The display device in this embodiment may be any product or component with a display function, such as electronic paper, a mobile phone, a tablet computer, a television, a notebook computer, a digital photo frame, and a navigator.

It will be understood that any orientation or positional relationship indicated above with respect to the terms "central," "longitudinal," "lateral," "upper," "lower," "front," "rear," "left," "right," "vertical," "horizontal," "top," "bottom," "inner," "outer," etc., is based on the orientation or positional relationship shown in the drawings and is for convenience in describing and simplifying the invention, and does not indicate or imply that the referenced device or element must have a particular orientation, be constructed and operated in a particular orientation, and is therefore not to be considered limiting of the invention. Furthermore, the terms "first", "second" and "first" are used for descriptive purposes only and are not to be construed as indicating or implying relative importance or implicitly indicating the number of technical features indicated. Thus, a feature defined as "first" or "second" may explicitly or implicitly include one or more of that feature. In the description of the present invention, "a plurality" means two or more unless otherwise specified.
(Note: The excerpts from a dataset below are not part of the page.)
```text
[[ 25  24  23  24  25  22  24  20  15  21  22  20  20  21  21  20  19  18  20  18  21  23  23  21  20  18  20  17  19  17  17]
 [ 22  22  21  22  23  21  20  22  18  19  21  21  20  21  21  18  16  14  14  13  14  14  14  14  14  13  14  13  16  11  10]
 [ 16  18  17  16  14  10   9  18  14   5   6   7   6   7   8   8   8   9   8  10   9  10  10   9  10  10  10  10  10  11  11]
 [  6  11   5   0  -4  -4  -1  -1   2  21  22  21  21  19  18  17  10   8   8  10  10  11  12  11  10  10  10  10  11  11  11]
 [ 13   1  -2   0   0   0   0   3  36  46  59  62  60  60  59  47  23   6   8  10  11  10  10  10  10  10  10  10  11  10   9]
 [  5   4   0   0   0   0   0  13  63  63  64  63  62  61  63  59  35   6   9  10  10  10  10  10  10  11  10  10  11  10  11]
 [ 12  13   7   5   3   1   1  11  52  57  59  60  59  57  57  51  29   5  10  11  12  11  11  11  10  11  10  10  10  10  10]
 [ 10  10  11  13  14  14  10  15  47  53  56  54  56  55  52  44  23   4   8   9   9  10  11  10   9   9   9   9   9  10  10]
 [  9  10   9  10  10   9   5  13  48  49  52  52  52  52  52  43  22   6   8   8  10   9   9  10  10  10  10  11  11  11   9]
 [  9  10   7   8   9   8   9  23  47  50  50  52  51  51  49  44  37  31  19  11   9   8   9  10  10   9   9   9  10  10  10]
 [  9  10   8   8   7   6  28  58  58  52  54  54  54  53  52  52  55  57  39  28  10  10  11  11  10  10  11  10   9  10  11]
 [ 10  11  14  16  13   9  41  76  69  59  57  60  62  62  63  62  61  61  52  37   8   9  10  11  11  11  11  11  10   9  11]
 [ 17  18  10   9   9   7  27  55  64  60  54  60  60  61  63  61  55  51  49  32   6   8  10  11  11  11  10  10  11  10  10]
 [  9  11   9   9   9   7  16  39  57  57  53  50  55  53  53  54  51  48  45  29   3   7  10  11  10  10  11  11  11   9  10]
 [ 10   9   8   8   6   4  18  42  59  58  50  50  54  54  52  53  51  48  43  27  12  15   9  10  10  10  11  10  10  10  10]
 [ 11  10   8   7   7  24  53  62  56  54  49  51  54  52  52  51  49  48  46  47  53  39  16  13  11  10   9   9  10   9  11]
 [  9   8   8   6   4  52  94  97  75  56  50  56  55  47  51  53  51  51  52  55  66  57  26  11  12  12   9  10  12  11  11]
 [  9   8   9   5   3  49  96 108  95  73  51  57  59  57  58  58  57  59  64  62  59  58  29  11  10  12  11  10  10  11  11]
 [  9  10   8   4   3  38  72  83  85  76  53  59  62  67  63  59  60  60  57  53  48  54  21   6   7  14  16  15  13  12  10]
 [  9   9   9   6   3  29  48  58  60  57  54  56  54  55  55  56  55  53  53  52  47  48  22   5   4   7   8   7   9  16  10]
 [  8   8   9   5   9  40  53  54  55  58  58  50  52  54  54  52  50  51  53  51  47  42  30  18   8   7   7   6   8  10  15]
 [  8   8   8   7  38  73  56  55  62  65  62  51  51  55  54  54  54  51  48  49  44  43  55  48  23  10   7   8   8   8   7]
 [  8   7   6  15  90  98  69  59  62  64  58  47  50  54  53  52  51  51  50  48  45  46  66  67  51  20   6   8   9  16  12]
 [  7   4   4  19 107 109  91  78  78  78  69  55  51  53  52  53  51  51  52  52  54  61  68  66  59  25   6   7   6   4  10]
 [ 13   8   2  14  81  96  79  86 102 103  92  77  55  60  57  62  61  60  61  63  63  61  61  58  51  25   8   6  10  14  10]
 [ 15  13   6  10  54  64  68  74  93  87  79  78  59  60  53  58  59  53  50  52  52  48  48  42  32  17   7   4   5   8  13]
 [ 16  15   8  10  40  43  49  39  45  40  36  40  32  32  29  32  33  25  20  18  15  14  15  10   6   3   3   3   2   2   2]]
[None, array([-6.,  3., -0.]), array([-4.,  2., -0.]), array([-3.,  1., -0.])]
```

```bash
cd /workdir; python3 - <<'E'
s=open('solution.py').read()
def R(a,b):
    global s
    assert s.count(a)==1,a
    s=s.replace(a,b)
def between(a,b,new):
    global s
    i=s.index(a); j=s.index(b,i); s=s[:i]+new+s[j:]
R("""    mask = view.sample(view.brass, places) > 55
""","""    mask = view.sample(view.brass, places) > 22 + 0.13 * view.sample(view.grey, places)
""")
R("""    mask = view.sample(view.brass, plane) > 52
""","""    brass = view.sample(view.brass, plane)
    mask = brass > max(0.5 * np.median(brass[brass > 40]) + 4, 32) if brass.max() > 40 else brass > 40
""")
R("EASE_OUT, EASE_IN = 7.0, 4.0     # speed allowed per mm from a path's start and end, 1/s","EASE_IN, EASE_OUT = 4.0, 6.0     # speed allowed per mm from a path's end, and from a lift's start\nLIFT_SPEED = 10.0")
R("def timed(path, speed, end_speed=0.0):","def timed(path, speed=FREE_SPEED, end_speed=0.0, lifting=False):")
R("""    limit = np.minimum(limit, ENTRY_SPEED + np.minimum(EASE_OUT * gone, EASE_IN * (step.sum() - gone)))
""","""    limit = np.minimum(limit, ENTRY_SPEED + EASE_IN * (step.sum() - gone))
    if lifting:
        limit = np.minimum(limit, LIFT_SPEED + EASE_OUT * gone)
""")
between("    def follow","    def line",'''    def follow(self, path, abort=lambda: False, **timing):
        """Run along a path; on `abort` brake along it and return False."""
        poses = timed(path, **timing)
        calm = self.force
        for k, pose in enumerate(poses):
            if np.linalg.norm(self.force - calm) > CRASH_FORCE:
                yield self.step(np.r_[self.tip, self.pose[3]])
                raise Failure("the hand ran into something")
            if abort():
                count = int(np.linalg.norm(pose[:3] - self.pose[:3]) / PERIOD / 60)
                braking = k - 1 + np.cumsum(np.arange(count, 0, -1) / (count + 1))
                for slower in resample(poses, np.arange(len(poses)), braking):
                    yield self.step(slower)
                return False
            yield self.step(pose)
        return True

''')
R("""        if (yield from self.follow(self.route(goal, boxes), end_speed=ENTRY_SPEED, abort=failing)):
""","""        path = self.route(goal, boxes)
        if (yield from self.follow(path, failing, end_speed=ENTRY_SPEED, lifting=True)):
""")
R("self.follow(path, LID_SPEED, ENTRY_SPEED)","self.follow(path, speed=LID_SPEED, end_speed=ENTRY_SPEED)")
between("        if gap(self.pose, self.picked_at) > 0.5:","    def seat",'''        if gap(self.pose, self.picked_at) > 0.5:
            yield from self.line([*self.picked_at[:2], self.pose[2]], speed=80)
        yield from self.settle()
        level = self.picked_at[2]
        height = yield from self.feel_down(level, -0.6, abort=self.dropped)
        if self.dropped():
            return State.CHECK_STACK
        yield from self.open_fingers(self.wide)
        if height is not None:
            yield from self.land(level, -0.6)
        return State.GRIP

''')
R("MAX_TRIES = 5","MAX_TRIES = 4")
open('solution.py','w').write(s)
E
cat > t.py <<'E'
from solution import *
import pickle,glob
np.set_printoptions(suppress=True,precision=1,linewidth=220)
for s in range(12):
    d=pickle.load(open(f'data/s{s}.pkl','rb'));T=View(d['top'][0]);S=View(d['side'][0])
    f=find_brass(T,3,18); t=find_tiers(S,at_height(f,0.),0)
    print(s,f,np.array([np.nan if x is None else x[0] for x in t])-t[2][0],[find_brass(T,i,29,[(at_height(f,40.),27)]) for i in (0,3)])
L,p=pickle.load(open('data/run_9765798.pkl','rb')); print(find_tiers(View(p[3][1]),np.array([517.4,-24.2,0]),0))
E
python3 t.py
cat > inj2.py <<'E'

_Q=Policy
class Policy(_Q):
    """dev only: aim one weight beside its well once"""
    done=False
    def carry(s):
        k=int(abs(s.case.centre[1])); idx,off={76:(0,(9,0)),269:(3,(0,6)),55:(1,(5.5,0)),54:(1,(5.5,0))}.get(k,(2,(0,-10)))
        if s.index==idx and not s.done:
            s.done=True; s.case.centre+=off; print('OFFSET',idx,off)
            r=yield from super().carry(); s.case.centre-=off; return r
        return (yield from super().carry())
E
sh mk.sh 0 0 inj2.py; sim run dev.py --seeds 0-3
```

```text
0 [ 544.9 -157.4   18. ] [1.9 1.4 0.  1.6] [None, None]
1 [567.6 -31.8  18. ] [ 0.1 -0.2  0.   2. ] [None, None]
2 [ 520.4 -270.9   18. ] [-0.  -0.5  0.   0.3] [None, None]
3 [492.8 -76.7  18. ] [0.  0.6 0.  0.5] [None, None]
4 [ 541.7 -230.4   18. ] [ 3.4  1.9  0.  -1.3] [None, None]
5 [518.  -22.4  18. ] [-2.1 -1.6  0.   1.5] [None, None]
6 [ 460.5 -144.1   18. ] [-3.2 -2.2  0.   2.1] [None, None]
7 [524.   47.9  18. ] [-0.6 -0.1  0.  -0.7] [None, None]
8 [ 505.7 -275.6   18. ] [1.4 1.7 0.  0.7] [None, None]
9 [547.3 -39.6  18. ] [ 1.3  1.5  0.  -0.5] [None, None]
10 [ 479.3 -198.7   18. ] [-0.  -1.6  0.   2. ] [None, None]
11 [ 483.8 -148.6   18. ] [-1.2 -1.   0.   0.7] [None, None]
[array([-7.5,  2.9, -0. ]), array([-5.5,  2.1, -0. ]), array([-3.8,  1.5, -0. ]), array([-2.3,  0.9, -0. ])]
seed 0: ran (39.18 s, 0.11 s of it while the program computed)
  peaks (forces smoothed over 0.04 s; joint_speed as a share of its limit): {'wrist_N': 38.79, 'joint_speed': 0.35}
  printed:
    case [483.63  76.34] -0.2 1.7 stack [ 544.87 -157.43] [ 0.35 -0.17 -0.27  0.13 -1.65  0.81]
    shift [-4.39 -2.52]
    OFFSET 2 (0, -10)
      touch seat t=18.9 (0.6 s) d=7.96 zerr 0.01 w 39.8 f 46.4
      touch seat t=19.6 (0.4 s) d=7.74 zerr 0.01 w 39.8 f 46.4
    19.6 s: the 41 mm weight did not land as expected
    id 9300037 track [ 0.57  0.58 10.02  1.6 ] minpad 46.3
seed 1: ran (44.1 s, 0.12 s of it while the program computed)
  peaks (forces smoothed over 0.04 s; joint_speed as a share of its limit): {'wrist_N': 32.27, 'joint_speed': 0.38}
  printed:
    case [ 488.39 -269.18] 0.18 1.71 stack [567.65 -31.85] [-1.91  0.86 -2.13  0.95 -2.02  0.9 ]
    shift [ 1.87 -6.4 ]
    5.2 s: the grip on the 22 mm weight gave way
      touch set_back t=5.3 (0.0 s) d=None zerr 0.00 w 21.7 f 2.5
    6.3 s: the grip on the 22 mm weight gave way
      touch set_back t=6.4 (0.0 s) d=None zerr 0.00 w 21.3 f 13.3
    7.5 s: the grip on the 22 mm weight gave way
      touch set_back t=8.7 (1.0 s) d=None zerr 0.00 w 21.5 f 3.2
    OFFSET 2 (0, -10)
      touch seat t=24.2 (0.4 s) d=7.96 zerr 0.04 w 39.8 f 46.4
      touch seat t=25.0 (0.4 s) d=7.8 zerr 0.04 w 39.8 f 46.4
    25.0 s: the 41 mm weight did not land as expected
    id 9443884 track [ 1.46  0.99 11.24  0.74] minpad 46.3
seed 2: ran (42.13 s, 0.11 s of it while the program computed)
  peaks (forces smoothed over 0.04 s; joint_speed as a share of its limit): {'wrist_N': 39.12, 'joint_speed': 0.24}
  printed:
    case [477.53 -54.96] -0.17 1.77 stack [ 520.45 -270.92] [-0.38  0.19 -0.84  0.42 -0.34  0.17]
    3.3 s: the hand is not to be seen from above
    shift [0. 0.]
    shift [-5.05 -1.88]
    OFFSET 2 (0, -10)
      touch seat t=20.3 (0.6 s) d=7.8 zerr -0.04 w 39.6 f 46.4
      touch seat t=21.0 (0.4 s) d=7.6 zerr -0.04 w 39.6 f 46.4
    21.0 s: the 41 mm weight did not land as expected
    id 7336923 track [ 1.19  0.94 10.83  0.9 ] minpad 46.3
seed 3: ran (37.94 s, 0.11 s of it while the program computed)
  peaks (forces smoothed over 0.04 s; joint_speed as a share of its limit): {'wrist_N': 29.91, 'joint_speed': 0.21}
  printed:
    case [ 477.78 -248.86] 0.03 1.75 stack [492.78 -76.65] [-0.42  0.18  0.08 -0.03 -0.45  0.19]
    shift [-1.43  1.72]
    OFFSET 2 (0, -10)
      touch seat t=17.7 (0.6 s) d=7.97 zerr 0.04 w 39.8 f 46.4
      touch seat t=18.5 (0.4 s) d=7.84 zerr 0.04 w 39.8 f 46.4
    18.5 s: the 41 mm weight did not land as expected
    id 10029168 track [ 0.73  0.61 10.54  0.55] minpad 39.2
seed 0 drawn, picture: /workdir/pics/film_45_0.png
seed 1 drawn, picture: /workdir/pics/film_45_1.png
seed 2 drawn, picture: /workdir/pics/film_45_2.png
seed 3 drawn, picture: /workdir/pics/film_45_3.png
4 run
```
The above description is only a preferred embodiment of the application and is illustrative of the principles of the technology employed. It will be appreciated by those skilled in the art that the scope of the invention herein disclosed is not limited to the particular combination of features described above, but also encompasses other arrangements formed by any combination of the above features or their equivalents without departing from the inventive concept. For example, the above features may be replaced with (but not limited to) features having similar functions disclosed in the present application.